01/26/2017 12:00 EST | Updated 01/26/2017 12:51 EST

Start Breathing Like It's Keeping You Alive (Because It Is)

gillian mandich

(Photo: Liana Louzon)

Most of us have probably dabbled with different breathing techniques in yoga, Pilates, Lamaze or when imitating Darth Vader (c'mon, admit it). Breathing is what keeps us alive, and without even thinking about it, we breathe between 12 to 16 times per minute. That's 17,280 to 23,040 times each day!

Beyond basic survival, breathing is also critical for optimal health and wellness. Research has found that deep breathing can improve the overall function of our immune system, heart health and sleep quality. In fact, world-renown pioneer in the field of breath work Dan Brulé suggests that "breath is the link between mind and body."

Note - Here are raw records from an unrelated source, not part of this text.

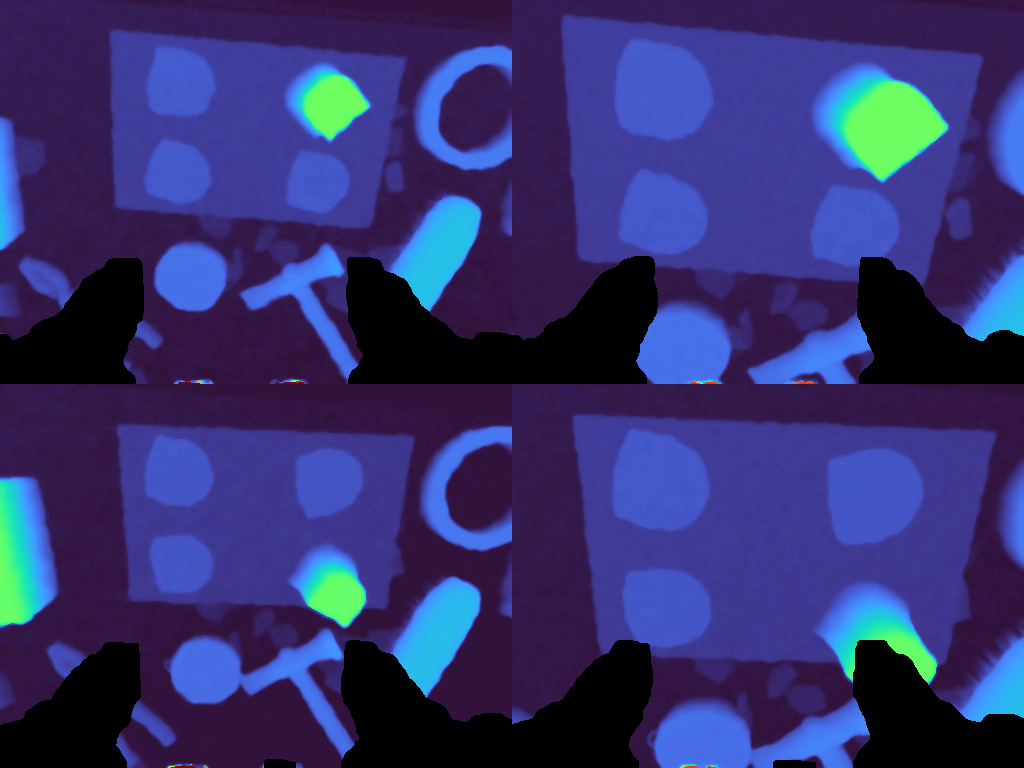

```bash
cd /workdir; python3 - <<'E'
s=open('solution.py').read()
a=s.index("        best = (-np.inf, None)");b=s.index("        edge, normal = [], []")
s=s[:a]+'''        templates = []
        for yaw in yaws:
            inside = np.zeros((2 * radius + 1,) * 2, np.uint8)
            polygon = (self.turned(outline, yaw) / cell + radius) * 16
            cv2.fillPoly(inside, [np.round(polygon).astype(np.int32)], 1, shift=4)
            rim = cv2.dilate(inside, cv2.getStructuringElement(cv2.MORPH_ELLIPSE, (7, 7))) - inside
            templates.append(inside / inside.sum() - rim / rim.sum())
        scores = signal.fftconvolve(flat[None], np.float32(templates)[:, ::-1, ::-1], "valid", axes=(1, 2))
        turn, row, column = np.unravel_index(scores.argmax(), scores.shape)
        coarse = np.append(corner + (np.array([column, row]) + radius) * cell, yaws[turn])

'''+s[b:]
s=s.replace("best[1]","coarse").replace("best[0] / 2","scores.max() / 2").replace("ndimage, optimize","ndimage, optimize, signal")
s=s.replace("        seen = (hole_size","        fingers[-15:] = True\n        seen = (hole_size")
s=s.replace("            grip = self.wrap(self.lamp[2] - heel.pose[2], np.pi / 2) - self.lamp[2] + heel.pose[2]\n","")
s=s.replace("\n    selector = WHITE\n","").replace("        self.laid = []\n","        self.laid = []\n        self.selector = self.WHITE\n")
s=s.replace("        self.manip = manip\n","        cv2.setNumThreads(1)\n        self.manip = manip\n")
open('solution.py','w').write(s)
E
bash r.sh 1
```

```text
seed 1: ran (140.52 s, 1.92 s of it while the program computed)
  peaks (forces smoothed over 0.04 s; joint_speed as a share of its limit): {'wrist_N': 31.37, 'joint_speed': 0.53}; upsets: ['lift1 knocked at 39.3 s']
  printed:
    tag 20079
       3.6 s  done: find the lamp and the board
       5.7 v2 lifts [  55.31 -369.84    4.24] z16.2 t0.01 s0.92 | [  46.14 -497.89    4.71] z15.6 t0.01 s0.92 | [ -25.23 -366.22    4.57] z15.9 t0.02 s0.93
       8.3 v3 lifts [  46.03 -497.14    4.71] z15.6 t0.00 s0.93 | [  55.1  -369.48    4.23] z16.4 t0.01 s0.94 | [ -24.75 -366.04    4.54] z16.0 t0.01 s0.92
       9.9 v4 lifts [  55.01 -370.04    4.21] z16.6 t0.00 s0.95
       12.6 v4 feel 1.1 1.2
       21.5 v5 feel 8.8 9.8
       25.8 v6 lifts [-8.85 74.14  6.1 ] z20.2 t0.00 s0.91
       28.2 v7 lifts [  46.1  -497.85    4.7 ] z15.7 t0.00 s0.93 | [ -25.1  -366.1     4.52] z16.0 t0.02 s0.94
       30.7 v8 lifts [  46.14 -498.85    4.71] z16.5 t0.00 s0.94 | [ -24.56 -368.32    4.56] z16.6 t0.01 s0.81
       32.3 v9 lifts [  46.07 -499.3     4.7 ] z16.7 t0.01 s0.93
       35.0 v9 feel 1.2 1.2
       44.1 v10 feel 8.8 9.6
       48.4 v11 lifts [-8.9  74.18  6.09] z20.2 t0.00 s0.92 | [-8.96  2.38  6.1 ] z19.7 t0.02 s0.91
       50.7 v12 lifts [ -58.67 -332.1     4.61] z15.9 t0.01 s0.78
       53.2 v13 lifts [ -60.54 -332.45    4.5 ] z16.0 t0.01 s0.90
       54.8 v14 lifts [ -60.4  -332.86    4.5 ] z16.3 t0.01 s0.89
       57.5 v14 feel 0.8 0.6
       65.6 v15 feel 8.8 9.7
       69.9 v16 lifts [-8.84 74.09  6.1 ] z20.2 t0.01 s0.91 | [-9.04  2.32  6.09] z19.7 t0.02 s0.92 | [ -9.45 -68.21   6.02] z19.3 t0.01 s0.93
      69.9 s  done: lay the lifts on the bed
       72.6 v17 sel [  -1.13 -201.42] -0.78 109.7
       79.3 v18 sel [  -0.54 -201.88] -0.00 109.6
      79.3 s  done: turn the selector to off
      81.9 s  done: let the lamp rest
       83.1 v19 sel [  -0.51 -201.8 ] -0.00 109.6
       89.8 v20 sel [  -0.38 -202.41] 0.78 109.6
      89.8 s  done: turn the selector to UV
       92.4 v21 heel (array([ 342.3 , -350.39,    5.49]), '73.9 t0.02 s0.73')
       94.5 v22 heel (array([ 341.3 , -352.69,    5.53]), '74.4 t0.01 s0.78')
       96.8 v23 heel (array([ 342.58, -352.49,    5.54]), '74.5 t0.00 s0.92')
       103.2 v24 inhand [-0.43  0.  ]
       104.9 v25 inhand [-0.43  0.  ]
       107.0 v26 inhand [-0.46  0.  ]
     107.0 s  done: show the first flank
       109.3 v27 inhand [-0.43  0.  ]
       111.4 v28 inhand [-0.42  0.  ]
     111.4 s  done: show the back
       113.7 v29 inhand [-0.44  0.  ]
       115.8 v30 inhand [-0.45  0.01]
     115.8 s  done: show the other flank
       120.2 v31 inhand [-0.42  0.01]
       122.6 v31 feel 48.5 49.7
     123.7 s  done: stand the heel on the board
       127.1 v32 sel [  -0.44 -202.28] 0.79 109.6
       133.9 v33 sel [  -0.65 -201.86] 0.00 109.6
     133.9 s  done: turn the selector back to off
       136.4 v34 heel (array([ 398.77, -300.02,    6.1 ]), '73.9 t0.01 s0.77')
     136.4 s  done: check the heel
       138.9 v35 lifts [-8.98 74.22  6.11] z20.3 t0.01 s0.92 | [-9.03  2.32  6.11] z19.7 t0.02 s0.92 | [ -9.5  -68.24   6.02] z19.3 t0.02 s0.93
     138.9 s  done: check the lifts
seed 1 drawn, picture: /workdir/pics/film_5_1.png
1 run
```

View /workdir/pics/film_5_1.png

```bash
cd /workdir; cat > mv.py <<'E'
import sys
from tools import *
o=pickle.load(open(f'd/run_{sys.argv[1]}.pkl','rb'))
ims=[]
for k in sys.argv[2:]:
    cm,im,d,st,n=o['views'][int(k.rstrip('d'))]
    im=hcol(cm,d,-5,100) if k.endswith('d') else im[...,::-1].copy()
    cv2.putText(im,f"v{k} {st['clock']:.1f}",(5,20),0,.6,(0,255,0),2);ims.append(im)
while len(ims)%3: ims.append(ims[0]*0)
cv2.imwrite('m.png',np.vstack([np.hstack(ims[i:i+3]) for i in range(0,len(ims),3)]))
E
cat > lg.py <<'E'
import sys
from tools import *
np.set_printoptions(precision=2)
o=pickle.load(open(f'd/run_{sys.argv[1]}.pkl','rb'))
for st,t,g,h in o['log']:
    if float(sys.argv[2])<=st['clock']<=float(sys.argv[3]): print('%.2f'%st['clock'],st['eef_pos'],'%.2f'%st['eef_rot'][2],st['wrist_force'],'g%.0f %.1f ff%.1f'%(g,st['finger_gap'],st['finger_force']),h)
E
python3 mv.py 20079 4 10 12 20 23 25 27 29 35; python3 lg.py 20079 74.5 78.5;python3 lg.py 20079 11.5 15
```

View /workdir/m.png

Breathing is often something we take for granted and don't pay much attention to. For example, the term "email apnea" was coined in response to the observation that many people tend to unconsciously hold their breath while reading email (research has also formally validated this using heart rate variability). By bringing attention to the breath throughout the day we can cultivate self-awareness. Something as simple as learning to breathe properly can have a significant impact on both your body and mind, leaving you feeling more efficient, productive and energized!

Deep breathing can improve the overall function of our immune system, heart health and sleep quality.

Here are a few tips to strengthen the connection between your breath and your mind:

Breathe deeply

Our "suck it in" culture has created a less-than-optimal shallow breathing default pattern for many of us. When we suck in our stomach to reduce our waistline, we force ourselves into a shallow breathing pattern that reduces the capacity of air we inhale and prevents deep belly breaths.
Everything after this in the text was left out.